Rhubarb was originally cultivated for its medicinal properties and was not used in European cooking until the late 18th century. The history of rhubarb is very complicated but simply put there are only two broad categories, medicinal and culinary.
Thought of by many as an old fashioned ‘vegetable’, it never has really fallen out of favor. In Germany, rhubarb season is from April until June. There are countless recipes using rhubarb as the German people are very passionate about eating produce they have grown themselves.
I have an inherited love of rhubarb — the way it tastes, its huge beautiful foliage, its hardiness, productiveness …….
RHUBARB SOUR CREAM PIE (German Rhabarber Sauerrahn Kuchen) has been in my pie ‘go to’ file forever. The combination of these two ingredients works magic. Just for something different, I decided to use the same recipe but make it into tarts today.
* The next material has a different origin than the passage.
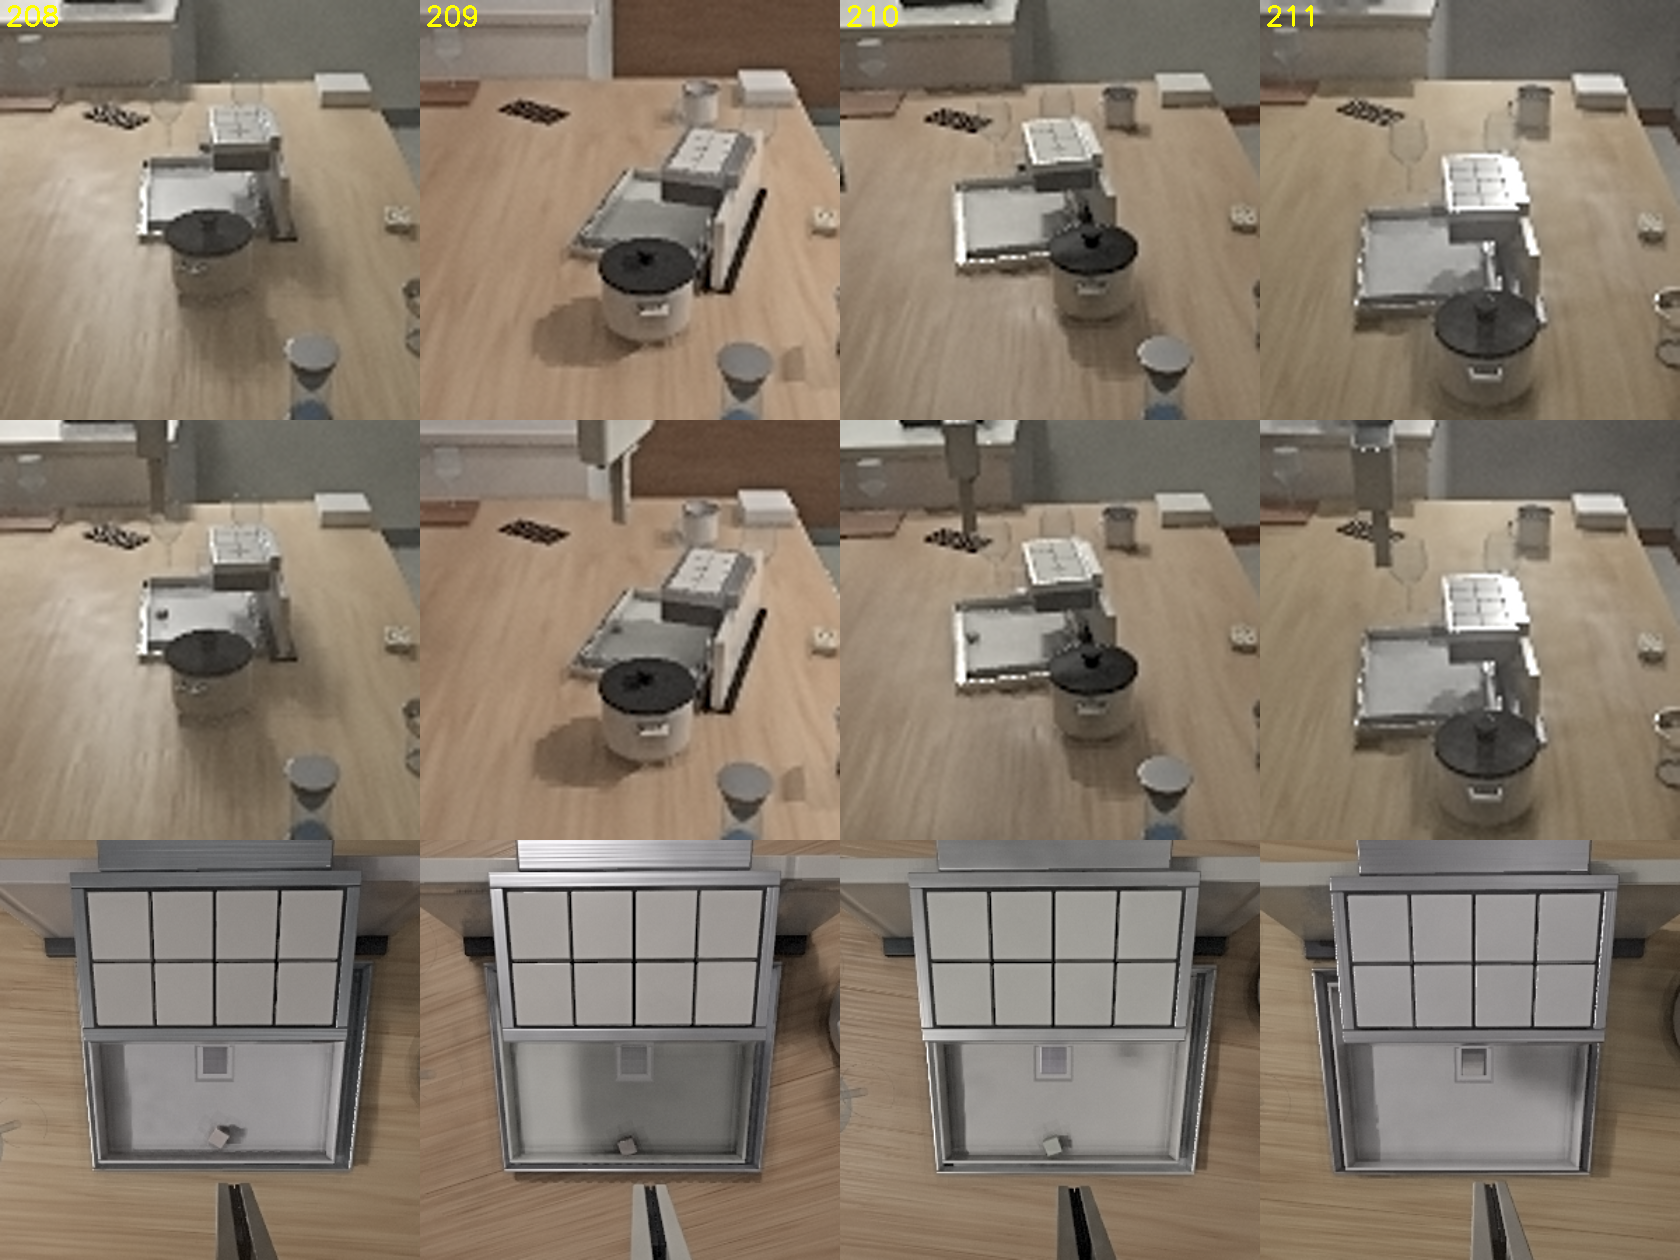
In a small bowl, combine oatmeal, brown sugar, margarine, flour & citrus zest. Cut in margarine until mixture is crumbly. Set aside.
Preheat oven to 400 F. In a large bowl, combine sugar, cornstarch, cinnamon & nutmeg; beat in sour cream & egg. Gently fold in rhubarb. Pour into pastry shell. Sprinkle topping mixture over the filling.
Bake at 400 F. for 15 minutes. Reduce heat to 350 F. & bake for 35-40 minutes or until topping is golden brown. Cool on a wire rack before slicing.
In order to obtain nice slices, refrigerate pie until cold then slice & heat a bit in the microwave if preferred.
A ‘galette’ (French) or ‘crostata’ (Italian) was an early way to form a pie crust in the absence of pie pans. The dough was rolled flat, the filling placed in the middle with the edges turned up to contain the filling.
The origin of the pie (pye) has been traced to Egypt where savory fillings were baked, using woven reeds as the baking vessel. The concept was brought to Greece and then to Rome. It is believed the ancient Greeks created pie pastry and the trade of ‘pastry chef’ was then distinguished from that of a baker. The use of lard and butter in northern Europe led to a dough that could be rolled out and molded into what has become our modern pie crust. Before the emergence of tin or ceramic pie pans, the ancient practice of using the bottom of the oven or fireplace was used to bake this rustic tart.
Galettes can be made in any size, as well as sweet or savory, using only a simple baking sheet. No technique to create an even, fluted crust is necessary. Rusticity is its charm! No worries about tearing the dough or if the final result is perfectly round or rectangular.
The crust of this galette is made with the addition of a small amount of cornmeal to give it a bit of crunch and is equally as good with a sweet or savory filling.
In a small bowl, combine sour cream & ice water; set aside. In a large bowl, whisk together flour, cornmeal, sugar & salt. Using a pastry blender or finger tips, cut in butter until mixture resembles BOTH coarse crumbs & small peas. Sprinkle the cold sour cream mixture over the dough, 1 Tbsp at a time, tossing with a fork to evenly distribute it. After you have added all the sour cream, dough should be moist enough to stick together when pressed; if not, add additional cold water, 1 tsp at a time. Do not overwork dough.
Press dough into a disk shape & wrap in plastic wrap. Refrigerate for at least 2 hours. The dough can be kept in the refrigerator for a day or two or it can be wrapped airtight & frozen for a month. Thaw, still wrapped in refrigerator.
In a bowl, toss together the fruit, all but 1 Tbsp of the sugar, salt, lemon juice & zest & cornstarch.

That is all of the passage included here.